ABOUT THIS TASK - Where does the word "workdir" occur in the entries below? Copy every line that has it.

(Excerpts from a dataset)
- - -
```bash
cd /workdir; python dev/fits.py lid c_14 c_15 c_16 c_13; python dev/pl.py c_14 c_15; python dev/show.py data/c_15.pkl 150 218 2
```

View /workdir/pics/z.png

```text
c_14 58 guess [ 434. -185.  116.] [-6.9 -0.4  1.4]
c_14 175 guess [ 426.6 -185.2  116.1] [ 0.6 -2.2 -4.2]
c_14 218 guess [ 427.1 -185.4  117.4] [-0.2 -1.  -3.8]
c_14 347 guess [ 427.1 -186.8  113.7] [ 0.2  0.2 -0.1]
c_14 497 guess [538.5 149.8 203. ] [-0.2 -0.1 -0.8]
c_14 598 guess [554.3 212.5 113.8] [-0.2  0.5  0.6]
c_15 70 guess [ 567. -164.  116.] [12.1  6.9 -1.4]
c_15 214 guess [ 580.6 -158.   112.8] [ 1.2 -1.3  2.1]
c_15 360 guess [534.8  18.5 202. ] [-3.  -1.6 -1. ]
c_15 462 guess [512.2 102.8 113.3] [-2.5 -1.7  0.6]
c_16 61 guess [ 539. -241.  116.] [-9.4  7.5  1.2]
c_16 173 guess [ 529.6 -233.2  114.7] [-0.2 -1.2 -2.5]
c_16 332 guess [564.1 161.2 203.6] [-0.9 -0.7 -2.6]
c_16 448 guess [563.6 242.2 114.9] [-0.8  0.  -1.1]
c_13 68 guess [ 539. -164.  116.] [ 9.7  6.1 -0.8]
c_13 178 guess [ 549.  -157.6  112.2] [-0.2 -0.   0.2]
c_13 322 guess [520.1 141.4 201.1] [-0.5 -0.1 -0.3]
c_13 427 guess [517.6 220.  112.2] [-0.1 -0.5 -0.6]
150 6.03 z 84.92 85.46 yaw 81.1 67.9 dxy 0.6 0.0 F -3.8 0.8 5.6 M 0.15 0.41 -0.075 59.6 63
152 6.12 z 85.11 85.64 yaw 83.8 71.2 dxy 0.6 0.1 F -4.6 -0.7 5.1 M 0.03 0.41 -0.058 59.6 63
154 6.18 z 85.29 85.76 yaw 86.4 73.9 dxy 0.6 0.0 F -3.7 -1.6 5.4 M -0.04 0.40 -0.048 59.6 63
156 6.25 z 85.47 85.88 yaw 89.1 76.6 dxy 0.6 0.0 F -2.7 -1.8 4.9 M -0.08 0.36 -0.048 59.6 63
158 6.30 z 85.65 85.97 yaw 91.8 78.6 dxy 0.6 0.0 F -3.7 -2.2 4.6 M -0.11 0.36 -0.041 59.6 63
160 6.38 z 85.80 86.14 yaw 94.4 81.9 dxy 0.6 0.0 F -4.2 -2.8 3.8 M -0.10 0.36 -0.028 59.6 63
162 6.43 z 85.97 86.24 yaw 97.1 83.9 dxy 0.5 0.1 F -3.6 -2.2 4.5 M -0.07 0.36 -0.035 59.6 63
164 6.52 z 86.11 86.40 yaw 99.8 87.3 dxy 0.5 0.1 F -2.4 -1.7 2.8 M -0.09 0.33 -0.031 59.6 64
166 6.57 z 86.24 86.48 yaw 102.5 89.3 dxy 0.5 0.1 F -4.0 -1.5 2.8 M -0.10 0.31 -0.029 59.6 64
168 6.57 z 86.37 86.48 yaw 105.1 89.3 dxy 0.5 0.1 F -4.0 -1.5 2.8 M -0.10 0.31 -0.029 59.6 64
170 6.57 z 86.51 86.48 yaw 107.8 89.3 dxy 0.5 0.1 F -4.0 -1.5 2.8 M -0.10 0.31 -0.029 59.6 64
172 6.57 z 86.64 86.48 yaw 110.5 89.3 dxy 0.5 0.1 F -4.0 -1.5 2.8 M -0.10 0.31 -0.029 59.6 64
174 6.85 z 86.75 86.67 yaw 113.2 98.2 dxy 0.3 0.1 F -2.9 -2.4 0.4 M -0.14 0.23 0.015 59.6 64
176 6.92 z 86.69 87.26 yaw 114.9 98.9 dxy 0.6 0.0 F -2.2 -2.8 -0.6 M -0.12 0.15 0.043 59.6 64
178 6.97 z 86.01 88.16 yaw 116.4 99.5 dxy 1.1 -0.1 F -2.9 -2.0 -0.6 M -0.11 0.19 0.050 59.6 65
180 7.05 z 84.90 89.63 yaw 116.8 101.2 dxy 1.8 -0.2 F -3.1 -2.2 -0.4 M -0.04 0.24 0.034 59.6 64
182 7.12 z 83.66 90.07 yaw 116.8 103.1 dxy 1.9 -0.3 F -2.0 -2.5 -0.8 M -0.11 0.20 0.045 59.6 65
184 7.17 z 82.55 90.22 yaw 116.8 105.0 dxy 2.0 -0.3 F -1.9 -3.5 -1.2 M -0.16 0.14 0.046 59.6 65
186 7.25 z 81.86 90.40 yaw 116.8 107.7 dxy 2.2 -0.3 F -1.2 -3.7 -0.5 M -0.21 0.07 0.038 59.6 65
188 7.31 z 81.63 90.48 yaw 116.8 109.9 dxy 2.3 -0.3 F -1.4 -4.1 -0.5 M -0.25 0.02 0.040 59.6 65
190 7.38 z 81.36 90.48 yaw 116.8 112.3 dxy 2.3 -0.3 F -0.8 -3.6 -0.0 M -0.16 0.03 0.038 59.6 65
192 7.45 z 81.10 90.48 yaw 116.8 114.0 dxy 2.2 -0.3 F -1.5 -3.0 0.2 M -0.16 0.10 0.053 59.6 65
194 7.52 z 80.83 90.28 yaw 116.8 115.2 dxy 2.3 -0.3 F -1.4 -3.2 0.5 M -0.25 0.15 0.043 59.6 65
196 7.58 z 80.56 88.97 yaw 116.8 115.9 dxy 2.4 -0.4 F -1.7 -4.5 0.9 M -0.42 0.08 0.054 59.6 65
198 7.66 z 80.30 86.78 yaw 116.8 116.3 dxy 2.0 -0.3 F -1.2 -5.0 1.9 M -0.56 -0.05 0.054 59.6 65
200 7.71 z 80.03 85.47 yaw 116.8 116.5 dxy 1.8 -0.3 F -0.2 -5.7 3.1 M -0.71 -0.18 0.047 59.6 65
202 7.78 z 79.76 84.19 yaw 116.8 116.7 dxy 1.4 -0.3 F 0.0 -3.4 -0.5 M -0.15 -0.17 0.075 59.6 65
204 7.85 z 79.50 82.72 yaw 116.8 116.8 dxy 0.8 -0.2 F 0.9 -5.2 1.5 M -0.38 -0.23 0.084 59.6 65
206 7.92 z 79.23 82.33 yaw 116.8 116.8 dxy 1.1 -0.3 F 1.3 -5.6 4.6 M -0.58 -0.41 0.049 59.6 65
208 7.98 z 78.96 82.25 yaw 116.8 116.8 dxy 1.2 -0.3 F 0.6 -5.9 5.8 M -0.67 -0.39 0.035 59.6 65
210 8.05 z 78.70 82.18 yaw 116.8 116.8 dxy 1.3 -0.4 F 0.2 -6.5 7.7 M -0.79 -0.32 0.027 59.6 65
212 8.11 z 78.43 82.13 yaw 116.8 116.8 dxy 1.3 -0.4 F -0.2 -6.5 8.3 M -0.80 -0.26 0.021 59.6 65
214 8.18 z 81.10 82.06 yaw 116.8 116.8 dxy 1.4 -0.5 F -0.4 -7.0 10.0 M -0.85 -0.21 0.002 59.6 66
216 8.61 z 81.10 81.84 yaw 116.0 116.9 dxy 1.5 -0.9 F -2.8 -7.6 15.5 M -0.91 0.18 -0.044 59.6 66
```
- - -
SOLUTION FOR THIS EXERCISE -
cd /workdir; python dev/fits.py lid c_14 c_15 c_16 c_13; python dev/pl.py c_14 c_15; python dev/show.py data/c_15.pkl 150 218 2
View /workdir/pics/z.png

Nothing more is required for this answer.